呑むように読む、あるいは見るお酒
お酒をたっぷりとおいしくのめたらいいのにな、といつも思う。わたしはお酒に対してすごく強くもすごく弱くもないけれど、酔っ払うと身体がおもくなって、つまらない(そういうのを、酒飲みの夫は、ちょっと力が抜けていいでしょ、と言う)。味も、通好みのものになればなるほどそのおいしさがよくわからない。けれどわたしはもっといろんなお酒をおいしくのみたいと思っている。
それというのも、本の中でお酒好きのひとびとがのむお酒の、なんとおいしそうなことか。江國香織さんは随筆の中でたびたびきもちよさそうにビールをのんでいらっしゃって、夏の海のように喉を内蔵を洗い流れてゆくこがね色の液体に、私はうっとりと想いを馳せる。「夜風のような」日本酒もすてきだし、「甘くてつめたい」カイピリーニャも魅惑的。それから、伊藤まさこさんの著書に出てくる、贅沢な材料をつかったおつまみとともにのむ大人っぽいワインや、お花と一緒にバケツに入れてお持たせにするスパークリングワインも、とくべつな感じが相まってよけいにおいしい。椎名誠さんが旅の先々でのむ様々なお酒も、わたしの「空想酒」のなかの大好物。
そんなわけで、お酒をあまりのめない人間の、お酒にたいするあこがれというのはなかなか尽きないのです。

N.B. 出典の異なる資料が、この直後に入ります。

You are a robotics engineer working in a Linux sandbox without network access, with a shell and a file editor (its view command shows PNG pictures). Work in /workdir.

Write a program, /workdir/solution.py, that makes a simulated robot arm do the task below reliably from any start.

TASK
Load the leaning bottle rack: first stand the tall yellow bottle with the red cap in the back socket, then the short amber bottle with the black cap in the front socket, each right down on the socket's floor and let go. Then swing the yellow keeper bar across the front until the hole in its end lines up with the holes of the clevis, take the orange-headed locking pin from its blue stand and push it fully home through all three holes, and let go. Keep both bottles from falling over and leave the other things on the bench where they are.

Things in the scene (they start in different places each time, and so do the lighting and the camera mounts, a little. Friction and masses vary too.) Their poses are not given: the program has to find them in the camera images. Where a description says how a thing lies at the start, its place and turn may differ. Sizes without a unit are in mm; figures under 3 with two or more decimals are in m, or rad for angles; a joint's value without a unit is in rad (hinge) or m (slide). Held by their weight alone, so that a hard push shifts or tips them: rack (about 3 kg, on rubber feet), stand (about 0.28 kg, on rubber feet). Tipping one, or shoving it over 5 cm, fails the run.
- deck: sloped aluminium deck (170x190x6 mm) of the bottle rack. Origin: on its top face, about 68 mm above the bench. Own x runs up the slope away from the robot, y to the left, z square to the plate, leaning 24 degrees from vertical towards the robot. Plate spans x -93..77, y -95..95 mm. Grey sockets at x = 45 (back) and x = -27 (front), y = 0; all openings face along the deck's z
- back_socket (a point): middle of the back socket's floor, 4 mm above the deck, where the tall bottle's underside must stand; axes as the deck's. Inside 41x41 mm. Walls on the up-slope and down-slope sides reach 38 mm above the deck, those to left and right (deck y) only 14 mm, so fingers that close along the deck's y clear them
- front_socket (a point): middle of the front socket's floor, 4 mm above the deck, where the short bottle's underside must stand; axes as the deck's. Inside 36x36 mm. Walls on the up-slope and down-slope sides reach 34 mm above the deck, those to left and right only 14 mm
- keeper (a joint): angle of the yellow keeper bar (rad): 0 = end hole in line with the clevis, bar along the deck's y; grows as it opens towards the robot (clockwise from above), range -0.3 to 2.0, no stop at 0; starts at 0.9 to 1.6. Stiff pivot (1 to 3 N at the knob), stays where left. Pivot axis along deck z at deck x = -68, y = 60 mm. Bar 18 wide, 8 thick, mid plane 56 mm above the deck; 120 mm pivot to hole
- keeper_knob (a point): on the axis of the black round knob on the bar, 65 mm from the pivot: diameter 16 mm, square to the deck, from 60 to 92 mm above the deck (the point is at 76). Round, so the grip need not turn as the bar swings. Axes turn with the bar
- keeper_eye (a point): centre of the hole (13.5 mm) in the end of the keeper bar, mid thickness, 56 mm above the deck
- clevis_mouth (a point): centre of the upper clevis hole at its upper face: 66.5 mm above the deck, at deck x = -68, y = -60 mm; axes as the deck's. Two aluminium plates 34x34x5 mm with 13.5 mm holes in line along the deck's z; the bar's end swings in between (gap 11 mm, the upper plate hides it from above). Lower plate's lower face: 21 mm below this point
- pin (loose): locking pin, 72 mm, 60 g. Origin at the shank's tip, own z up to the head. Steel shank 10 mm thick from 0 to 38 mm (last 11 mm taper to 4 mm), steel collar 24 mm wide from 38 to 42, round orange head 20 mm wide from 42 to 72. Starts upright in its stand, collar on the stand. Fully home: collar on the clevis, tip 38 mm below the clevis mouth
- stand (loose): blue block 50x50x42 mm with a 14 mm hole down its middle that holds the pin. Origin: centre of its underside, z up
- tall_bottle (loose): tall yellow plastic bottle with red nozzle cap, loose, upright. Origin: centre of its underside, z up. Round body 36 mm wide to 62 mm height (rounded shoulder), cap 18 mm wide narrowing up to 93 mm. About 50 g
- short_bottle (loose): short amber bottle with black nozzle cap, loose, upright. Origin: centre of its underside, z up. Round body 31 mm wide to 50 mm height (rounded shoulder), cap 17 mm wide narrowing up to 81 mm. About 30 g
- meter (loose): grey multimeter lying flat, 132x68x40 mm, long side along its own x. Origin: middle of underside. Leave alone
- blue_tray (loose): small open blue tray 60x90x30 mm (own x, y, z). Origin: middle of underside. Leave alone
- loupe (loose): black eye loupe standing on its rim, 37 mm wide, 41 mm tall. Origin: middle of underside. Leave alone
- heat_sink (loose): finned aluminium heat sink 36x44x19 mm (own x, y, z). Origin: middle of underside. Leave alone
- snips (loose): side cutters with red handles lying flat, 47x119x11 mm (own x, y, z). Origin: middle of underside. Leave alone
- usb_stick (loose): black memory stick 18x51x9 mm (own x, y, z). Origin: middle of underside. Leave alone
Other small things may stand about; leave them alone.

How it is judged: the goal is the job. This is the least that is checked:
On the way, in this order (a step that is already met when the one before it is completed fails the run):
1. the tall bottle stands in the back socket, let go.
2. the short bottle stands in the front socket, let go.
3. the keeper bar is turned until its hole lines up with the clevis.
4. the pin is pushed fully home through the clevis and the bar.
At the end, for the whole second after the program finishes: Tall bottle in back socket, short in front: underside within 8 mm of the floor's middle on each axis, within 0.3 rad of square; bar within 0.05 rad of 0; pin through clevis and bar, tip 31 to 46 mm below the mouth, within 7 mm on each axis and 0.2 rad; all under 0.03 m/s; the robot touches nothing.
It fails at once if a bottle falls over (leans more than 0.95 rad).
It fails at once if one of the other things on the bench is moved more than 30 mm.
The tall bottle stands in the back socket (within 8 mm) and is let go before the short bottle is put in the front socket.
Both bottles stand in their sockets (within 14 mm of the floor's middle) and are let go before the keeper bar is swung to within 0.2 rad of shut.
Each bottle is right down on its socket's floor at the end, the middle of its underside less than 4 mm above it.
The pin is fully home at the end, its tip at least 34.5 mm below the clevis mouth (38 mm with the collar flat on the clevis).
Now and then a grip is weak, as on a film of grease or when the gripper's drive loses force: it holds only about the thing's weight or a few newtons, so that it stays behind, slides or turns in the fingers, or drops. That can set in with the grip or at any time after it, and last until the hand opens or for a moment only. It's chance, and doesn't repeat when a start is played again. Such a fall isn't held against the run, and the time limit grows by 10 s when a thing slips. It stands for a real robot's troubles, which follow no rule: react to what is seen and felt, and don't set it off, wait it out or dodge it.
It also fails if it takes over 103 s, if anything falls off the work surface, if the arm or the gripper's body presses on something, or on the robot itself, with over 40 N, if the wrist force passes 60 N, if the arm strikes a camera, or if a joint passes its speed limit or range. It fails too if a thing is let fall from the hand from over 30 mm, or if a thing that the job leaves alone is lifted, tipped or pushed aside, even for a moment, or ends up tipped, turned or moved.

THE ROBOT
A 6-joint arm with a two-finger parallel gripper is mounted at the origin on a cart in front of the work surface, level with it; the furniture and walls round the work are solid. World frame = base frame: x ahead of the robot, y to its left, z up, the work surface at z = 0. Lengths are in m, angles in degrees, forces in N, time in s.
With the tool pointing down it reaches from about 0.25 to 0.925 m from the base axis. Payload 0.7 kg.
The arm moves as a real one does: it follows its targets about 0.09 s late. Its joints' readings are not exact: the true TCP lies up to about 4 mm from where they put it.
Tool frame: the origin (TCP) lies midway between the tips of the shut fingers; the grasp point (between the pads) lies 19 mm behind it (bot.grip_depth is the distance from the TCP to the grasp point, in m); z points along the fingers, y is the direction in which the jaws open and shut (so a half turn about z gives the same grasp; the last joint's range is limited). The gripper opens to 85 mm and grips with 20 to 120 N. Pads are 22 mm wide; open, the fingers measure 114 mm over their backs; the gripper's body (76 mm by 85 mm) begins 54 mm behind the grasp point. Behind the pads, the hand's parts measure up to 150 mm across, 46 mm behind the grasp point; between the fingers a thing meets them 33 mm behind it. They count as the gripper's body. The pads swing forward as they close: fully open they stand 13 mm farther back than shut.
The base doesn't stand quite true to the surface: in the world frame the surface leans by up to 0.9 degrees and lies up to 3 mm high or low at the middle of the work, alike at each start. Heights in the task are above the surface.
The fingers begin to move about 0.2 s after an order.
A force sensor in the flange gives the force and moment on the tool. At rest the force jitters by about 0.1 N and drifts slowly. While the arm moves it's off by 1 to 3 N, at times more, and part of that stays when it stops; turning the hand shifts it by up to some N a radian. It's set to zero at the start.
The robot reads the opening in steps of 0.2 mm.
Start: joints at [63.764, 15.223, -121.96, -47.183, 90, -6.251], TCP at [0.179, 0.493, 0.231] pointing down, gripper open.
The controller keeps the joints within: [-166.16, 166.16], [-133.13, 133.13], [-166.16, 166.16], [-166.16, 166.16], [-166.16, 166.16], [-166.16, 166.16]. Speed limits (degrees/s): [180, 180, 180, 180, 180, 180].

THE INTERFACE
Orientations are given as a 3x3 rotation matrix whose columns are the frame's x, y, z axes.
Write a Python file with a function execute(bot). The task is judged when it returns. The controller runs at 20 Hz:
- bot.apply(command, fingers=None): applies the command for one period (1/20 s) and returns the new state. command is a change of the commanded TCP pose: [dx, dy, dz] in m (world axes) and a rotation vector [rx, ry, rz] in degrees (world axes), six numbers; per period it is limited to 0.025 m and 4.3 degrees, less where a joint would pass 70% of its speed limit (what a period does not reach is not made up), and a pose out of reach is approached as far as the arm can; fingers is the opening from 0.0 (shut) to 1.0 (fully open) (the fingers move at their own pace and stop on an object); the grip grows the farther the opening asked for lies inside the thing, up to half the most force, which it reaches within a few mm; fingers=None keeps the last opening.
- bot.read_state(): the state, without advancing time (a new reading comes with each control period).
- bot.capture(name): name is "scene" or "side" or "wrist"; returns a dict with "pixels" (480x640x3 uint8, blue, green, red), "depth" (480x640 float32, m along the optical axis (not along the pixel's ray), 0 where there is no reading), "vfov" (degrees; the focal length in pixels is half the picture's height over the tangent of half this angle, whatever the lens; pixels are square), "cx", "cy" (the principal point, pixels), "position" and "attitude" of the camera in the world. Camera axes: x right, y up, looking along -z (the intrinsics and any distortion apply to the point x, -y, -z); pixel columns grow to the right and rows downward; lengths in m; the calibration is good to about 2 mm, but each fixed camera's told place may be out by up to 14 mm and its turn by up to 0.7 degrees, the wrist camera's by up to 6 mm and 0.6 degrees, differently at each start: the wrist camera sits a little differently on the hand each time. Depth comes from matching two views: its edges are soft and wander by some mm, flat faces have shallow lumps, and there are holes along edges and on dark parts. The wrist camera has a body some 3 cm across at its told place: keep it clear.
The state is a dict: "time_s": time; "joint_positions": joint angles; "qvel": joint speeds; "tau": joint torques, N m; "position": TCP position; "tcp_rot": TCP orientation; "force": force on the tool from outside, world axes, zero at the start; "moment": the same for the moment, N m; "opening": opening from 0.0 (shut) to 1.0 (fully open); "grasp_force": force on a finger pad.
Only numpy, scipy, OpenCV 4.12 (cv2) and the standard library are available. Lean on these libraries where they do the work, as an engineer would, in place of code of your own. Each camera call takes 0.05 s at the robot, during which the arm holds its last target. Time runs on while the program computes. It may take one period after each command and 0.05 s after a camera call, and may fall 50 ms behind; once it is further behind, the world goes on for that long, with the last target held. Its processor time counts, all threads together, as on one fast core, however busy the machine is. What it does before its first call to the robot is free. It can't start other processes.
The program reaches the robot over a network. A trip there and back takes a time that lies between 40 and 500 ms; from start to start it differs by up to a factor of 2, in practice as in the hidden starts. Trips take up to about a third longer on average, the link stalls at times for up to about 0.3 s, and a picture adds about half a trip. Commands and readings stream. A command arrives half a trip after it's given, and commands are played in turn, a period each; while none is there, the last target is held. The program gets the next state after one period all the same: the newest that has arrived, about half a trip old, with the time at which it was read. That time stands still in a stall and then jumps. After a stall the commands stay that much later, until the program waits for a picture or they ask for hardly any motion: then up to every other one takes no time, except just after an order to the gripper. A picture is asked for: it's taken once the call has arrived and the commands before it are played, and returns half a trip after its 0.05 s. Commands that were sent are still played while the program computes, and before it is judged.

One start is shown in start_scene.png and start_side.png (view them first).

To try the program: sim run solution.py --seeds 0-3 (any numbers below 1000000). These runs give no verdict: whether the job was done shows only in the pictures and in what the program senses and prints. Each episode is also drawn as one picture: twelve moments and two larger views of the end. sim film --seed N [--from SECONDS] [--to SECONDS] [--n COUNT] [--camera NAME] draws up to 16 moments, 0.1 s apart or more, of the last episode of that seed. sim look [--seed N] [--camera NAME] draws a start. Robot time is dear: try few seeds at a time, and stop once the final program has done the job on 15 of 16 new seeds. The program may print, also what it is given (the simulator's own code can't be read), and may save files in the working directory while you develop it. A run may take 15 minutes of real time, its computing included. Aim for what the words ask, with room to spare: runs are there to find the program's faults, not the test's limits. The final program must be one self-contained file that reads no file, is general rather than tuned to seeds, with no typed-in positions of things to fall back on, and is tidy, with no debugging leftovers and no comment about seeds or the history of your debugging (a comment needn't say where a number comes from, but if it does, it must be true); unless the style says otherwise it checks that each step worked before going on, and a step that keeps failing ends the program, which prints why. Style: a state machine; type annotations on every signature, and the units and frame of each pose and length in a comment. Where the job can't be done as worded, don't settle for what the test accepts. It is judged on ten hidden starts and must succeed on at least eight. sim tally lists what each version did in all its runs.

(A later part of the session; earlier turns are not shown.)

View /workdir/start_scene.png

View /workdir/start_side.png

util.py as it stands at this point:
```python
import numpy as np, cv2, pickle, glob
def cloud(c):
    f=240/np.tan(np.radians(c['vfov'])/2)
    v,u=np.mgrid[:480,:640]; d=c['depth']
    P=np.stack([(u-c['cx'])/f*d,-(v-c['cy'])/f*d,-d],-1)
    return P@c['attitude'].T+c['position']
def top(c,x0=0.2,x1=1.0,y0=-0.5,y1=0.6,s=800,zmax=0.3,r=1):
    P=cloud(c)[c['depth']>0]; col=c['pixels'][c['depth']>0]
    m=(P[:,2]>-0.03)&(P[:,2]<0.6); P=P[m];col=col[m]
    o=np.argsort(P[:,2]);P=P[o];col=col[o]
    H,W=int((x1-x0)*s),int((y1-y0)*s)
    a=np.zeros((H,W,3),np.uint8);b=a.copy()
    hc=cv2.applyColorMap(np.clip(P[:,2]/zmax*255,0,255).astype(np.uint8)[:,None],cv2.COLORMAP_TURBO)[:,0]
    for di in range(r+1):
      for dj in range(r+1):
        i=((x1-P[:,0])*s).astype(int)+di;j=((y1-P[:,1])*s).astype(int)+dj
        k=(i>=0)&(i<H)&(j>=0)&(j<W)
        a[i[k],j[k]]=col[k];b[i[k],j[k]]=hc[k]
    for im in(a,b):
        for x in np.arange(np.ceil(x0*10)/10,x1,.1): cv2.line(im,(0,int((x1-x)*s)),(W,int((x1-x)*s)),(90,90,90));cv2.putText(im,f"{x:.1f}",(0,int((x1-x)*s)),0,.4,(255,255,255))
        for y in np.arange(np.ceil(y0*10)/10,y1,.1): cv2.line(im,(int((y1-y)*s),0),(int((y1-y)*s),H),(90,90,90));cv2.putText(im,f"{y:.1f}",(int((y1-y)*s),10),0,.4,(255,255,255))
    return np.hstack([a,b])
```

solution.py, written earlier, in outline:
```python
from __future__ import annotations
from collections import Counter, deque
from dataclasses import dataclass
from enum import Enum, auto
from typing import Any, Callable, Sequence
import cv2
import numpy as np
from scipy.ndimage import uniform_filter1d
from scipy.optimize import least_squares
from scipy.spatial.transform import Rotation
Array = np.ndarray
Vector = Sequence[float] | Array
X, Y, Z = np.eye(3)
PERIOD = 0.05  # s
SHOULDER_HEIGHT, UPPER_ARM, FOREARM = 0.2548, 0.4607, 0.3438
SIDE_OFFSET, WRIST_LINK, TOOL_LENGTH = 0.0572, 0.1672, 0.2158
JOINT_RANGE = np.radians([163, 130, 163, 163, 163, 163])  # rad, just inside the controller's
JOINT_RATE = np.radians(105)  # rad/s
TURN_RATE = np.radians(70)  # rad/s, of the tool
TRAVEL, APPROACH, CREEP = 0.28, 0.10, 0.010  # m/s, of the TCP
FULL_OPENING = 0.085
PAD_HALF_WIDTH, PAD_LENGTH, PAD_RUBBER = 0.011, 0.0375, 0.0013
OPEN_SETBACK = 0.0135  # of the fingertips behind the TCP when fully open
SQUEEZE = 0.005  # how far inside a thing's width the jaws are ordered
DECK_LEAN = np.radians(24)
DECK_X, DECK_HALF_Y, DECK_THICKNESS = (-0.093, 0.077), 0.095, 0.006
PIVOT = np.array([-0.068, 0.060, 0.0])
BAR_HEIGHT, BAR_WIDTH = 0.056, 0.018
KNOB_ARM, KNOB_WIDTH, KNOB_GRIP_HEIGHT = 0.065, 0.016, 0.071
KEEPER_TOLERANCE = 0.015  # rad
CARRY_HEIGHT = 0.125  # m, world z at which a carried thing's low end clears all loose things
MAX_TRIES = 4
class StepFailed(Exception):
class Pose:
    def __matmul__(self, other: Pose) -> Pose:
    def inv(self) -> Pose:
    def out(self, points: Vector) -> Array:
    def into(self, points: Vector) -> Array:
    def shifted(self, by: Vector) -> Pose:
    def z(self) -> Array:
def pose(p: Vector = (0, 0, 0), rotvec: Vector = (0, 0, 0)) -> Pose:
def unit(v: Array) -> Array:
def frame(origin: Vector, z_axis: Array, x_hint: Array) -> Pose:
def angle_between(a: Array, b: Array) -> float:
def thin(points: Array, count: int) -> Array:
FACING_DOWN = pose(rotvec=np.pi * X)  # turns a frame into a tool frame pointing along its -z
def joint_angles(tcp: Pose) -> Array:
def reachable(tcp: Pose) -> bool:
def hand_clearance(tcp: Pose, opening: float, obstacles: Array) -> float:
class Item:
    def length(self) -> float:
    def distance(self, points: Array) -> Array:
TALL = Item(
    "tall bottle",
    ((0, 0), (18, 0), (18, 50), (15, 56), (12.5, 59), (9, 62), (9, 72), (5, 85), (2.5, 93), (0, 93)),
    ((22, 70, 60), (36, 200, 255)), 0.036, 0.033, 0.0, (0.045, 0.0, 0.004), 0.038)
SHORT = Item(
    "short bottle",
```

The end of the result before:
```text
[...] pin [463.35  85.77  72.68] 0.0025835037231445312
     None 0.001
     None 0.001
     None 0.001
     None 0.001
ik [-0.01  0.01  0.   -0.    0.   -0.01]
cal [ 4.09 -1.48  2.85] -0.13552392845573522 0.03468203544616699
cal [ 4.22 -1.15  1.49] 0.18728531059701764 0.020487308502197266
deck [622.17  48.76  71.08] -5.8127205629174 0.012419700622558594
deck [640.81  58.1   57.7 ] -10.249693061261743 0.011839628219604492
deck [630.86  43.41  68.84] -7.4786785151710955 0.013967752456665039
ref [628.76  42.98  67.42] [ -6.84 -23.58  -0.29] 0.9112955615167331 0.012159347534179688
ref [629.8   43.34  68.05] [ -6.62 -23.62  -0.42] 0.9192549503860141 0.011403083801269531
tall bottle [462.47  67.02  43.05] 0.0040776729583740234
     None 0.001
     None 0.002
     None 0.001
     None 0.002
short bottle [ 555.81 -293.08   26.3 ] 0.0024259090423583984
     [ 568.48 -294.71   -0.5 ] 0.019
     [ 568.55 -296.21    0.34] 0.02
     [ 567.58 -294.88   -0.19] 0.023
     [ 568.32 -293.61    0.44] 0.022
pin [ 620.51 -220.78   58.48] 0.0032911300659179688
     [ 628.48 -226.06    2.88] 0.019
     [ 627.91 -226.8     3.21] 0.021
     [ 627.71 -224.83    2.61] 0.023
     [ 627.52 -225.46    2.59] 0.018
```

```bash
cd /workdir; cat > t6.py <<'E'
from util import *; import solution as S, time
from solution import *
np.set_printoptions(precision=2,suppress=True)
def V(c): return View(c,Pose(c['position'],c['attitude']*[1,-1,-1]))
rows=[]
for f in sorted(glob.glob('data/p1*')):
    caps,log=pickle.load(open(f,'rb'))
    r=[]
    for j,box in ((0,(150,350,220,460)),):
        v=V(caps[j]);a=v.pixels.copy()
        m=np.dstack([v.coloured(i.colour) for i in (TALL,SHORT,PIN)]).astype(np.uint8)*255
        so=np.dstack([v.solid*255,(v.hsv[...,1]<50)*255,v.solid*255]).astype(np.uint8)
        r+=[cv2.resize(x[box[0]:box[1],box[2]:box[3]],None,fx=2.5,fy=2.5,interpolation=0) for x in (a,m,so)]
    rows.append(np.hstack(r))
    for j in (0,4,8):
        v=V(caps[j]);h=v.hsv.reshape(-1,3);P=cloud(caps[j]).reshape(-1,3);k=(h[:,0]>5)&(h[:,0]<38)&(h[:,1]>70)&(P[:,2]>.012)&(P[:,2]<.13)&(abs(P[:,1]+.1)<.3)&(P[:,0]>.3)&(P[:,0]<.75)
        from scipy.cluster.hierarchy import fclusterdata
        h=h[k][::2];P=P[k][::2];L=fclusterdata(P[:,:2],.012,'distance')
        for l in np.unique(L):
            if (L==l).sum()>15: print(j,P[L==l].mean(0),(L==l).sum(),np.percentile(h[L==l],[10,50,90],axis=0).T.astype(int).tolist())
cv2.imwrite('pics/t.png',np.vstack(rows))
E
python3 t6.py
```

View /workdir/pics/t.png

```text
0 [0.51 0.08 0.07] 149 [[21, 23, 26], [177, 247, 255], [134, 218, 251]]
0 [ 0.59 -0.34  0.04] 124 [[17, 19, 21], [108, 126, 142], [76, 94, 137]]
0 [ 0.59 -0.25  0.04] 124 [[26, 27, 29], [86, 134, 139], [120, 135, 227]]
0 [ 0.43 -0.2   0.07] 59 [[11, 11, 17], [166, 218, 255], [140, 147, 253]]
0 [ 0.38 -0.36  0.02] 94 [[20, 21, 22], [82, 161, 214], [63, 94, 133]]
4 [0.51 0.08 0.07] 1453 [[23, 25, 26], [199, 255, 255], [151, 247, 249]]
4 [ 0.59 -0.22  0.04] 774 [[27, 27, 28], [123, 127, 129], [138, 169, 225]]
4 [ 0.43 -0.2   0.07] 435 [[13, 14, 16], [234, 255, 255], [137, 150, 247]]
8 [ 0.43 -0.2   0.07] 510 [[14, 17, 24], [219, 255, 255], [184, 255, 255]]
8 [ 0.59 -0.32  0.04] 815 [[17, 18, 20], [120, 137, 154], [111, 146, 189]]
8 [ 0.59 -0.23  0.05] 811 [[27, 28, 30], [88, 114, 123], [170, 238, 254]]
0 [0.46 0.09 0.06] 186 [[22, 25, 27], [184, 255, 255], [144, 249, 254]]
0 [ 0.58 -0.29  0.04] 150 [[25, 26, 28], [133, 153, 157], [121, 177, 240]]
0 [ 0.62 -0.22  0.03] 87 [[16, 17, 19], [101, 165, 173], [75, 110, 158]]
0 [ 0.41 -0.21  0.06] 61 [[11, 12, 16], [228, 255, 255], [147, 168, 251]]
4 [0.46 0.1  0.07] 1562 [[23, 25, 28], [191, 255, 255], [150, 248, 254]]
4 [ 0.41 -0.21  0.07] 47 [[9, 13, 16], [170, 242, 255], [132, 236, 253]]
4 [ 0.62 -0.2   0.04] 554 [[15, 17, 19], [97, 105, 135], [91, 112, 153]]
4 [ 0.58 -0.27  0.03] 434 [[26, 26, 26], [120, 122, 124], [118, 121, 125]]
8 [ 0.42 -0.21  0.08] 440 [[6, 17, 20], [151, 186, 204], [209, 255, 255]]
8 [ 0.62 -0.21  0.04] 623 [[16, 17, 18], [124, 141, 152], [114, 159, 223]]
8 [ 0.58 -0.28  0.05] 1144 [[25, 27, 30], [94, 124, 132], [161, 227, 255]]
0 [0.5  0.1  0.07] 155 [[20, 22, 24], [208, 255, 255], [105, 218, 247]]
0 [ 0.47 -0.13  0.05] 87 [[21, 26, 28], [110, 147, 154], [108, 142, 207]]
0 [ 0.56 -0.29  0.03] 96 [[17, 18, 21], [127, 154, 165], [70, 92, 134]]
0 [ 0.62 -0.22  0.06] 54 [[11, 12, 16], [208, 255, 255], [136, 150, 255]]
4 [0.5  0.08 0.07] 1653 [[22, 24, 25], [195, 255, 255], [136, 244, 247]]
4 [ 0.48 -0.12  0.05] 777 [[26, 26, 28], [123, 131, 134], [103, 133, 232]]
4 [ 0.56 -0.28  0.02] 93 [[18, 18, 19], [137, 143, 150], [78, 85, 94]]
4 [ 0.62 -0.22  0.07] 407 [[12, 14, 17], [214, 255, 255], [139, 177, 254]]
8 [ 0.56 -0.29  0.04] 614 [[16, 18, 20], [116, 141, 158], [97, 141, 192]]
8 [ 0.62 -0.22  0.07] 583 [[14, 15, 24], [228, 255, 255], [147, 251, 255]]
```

ところで、お酒っておいしいこともそうだけど、のんでいる人を見ると「たのしそうだな」とも思うのです。十代のころ小さなレストランバーでアルバイトをしていたのだけれど、そこへ来るお客さんたちの酔っ払い方を見て初めはすごく驚いた。というのもわたしはお酒をのまない両親のもとで育ったこともあり、大人があんなふうに、、、そう、みっともなく、酔いつぶれる姿を見たことがなかったのです。夜のおとななたちはすごく自由で、お酒をのんであたりまえに酔っ払って、恋愛をして、ばかみたいな話で盛り上がって、たまにけんかもしていたし、まれに出入り禁止になったりしていた。それがあまりに新鮮で、初めこそおどろいたけれど、こどもみたいにはしゃいだりけんかしたりするみっともない大人たちの姿を見て、シンプルに、おとなって自由なんだ、と思ったのでした。
ちなみに私の友人にはなぜか酒飲みが多く、若い頃から基本は焼酎、みたいな子ばかりで、彼女たちの自由な酔っ払い方を見ていても、やはり、たのしそうでいいなーと思うのです。私はいつも帰りのことが気になってノンアルコールで済ませることが多いのだけど、こうやって書いていたら外でたのしくお酒が飲みたくなってきた。あぁ、早く、気兼ねなく友達と会ってお酒がのめるようになってほしい(切実)。